Sat 3 Jul 2010
So I open this nifty bottle of $20 cabernet from, say, Napa Valley and, let’s see, the alcohol is 14.5 to 15 percent, it has
dollops of merlot and cabernet franc and a touch of syrah — people are so clever nowadays! — it smells like vanilla-laced, toasty oak and cassis and, you know, it’s fine, just fine, but nothing very special or exciting. But, hey, we’re just talking about 20 bucks, so do we care?
Then I open this bottle of cabernet that costs $45 or $60 or $75 from, oh, just about anywhere but let’s say Tuscany, and the alcohol is 14.5 to 15 percent, it has dollops of merlot and cabernet franc and a touch of syrah — people are so clever nowadays! — it smells like vanilla-laced, toasty oak and cassis and, you know, it’s fine, just fine, but nothing very special or exciting. And, come on, we’re talking real money here, wine-wise.
I’m so tired of this crapola. I just want to pour out these damned wines. I’m tired of interchangeable cabernet-based wines that could have been made in Napa or Sonoma, Tuscany or Piedmont, Barossa or Coonawarra, Rapel or Mendoza or Walla Walla because they all look and smell and taste and feel the same. Lord, I’m so weary of carefully-calibrated, committee-made cabernets that toe the line of all the popular, 95-point conventions and cliches. Have mercy, I’m exhausted by the sleek, slick debut cabernets that cost $75 or $100 a bottle right out of the starting gate, with no track record except the promise of a winemaker’s name. Criminy, I’m sick unto death of the press releases that inform me in exalted, ecstatic tones of the owner’s vision and the winemaker’s passion and the integrity of the land and the absolute sustainable architectural treasureness of the winery.
And speaking of the integrity of the land, the notion of terroir and single-vineyard wines don’t matter a rat’s ass when the finished wine is sodden with oak and hot with alcohol. Don’t spin me the hype of how important yer little microclimate and soil and organic philosophy and vineyard practices are (not to mention all that vision and passion) when you clobber the wine with wood and eradicate any terroir-like character it might have had. What a waste!
So stop it. Right now.
Broken wine glass image from apartmenttherapy.com.
July 3rd, 2010 at 3:42 pm
Perfectly understandable POV, Fredric. You love wine, love its (potential) diversity, love how it can reflect place. For many wineries, however, the idea of making something unique is scary, because — they assume — most consumers don’t want to be surprised. So the wineries play it safe and turn out very well made varietal facsimiles. Then they attempt to differentiate it from their competitors with the marketing/PR, ironically (moronically) by saying the same old sh– everyone else is saying. Yep. Pretty sad state of affairs.
July 3rd, 2010 at 4:17 pm
thanks, Pete, you have summed up the situation exactly. and of course in other countries, they see what (they think) American consumers want and make their wines accordingly.
July 3rd, 2010 at 6:36 pm
We must be on the same samples list, ‘cepting I don’t get the expensive stuff
July 3rd, 2010 at 7:23 pm
It’s time you spent a few days in and around Walla Walla tasting cabs.
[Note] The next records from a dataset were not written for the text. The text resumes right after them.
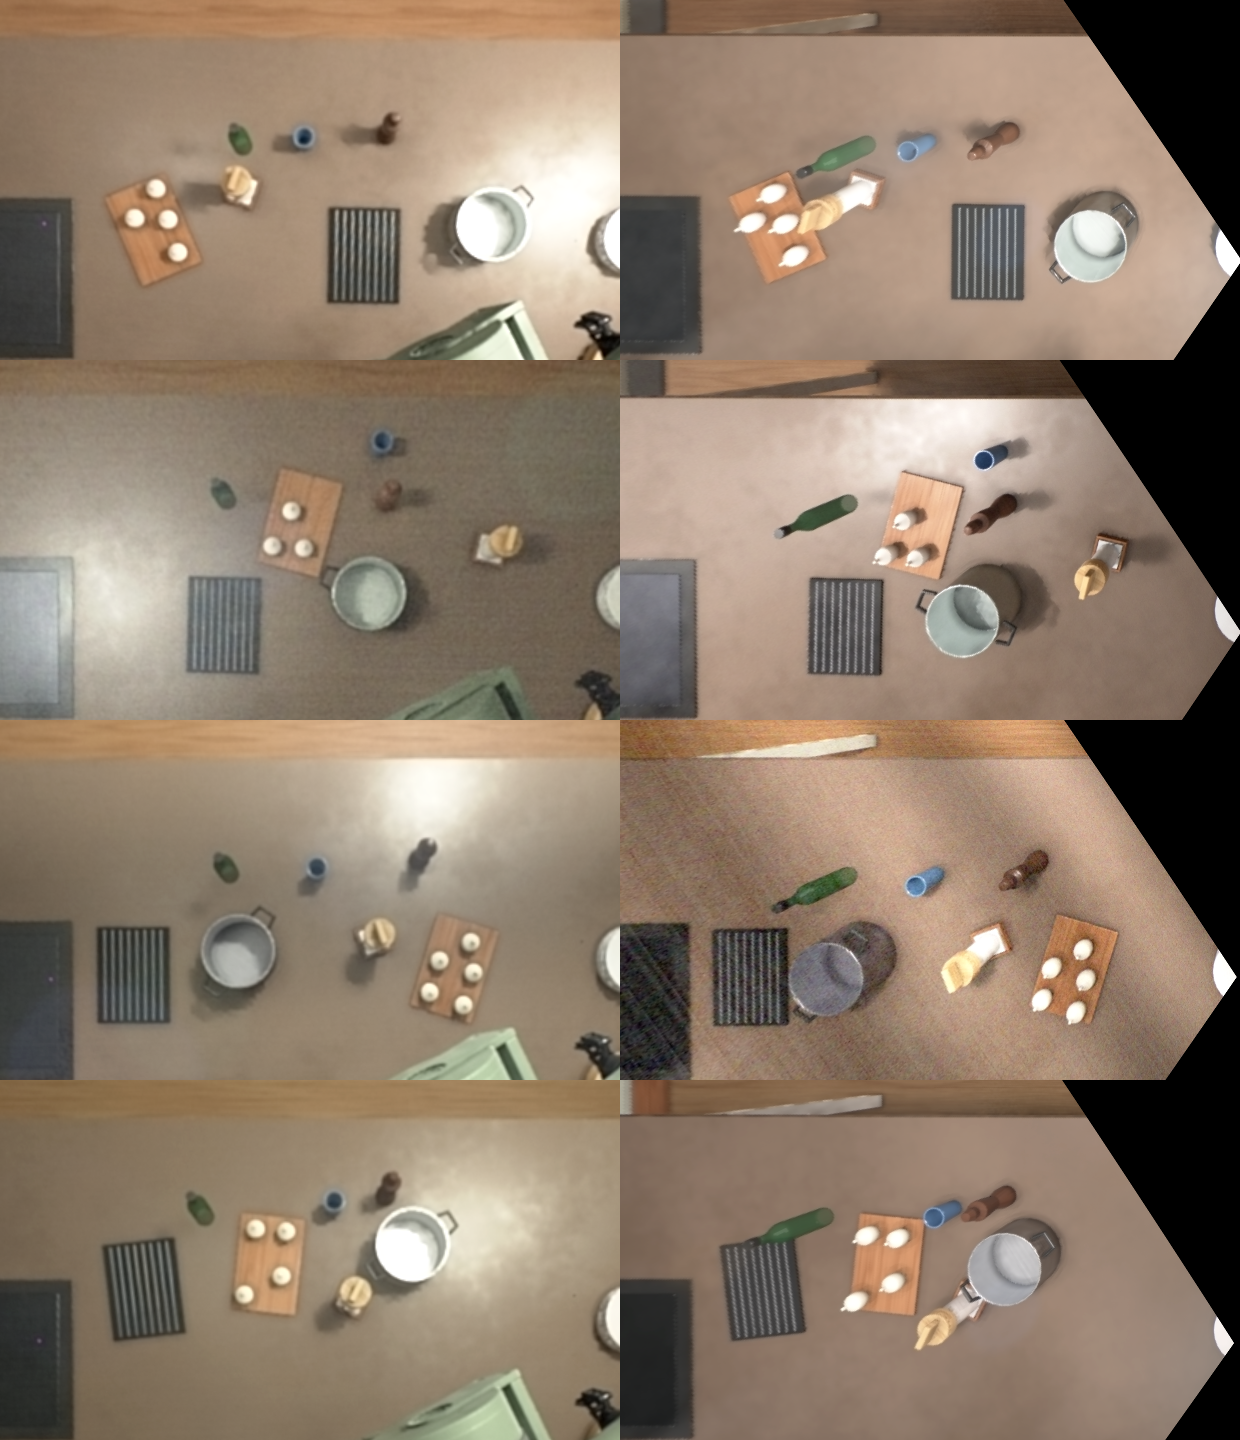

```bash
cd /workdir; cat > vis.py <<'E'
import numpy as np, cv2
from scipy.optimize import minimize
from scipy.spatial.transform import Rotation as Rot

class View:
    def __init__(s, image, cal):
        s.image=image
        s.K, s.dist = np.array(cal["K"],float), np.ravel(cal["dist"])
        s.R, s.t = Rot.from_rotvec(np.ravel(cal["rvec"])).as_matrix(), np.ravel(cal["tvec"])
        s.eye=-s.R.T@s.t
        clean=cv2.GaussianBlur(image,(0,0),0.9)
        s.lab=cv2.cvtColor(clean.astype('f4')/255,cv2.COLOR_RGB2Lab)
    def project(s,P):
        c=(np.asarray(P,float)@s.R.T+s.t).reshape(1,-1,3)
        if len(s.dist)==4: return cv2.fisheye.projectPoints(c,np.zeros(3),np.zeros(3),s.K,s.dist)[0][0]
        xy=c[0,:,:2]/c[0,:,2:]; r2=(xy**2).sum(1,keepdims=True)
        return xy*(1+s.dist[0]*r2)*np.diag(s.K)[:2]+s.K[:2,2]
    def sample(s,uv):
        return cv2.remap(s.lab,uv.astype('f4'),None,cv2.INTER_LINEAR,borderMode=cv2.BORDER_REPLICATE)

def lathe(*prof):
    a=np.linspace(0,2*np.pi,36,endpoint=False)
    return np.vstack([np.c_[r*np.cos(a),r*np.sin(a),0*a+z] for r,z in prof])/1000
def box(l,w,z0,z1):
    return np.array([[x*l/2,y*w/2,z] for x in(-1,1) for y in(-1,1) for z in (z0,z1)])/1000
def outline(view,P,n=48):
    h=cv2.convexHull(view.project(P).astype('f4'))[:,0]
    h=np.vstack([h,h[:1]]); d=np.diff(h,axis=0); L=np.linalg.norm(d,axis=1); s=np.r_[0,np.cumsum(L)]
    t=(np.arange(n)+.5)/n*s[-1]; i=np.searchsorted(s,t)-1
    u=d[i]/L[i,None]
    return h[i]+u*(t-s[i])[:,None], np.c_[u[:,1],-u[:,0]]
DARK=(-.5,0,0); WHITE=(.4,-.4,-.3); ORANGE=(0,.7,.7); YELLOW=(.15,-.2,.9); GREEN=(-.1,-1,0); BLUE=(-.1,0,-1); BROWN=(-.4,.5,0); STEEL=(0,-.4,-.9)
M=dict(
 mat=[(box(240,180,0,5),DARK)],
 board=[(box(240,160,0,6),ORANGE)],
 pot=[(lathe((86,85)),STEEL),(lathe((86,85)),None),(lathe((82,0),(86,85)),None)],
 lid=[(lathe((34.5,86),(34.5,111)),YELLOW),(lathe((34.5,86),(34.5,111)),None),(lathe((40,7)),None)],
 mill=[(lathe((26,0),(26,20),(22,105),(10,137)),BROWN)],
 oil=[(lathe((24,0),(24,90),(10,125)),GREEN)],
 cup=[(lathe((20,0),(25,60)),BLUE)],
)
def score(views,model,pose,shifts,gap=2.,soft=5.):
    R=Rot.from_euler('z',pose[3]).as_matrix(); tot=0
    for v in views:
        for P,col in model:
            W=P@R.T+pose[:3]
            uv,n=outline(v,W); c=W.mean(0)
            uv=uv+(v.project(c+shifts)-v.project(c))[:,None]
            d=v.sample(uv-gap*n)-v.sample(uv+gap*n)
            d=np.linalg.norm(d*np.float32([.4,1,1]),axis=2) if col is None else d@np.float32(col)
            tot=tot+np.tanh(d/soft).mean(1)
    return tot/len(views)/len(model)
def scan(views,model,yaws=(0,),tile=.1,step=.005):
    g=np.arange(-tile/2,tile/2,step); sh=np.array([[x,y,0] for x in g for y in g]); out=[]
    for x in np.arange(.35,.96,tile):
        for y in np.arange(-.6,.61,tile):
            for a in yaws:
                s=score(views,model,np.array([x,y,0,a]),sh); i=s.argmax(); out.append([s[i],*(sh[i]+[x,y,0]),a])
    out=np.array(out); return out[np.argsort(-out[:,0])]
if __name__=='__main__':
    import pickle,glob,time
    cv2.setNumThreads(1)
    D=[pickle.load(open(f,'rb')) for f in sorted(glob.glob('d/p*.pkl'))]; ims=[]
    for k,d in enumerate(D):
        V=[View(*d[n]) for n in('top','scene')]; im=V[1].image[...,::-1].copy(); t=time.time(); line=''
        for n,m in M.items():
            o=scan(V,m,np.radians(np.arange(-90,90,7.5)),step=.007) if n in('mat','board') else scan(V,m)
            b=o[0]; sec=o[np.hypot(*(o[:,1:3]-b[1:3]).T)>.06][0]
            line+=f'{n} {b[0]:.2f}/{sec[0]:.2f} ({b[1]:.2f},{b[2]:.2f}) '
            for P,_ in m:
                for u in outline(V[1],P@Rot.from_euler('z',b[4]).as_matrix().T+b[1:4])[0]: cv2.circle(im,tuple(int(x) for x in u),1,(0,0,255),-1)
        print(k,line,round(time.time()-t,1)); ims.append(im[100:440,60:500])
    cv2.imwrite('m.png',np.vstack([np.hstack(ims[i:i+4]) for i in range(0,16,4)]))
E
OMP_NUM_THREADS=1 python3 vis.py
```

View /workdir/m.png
July 4th, 2010 at 11:17 am
AMEN!!!!
July 4th, 2010 at 1:06 pm
ok, ok, Walla Walla fans, i get the idea, i get the idea!
July 5th, 2010 at 2:54 am
Great post, and true every word. For me the key element is acidity… So many of these wines are jammy and thick and syrupy. Give me a little zing on my red wines, not the fruit bomb blackberry syrup that makes an impact during 100-bottle blind-tastings!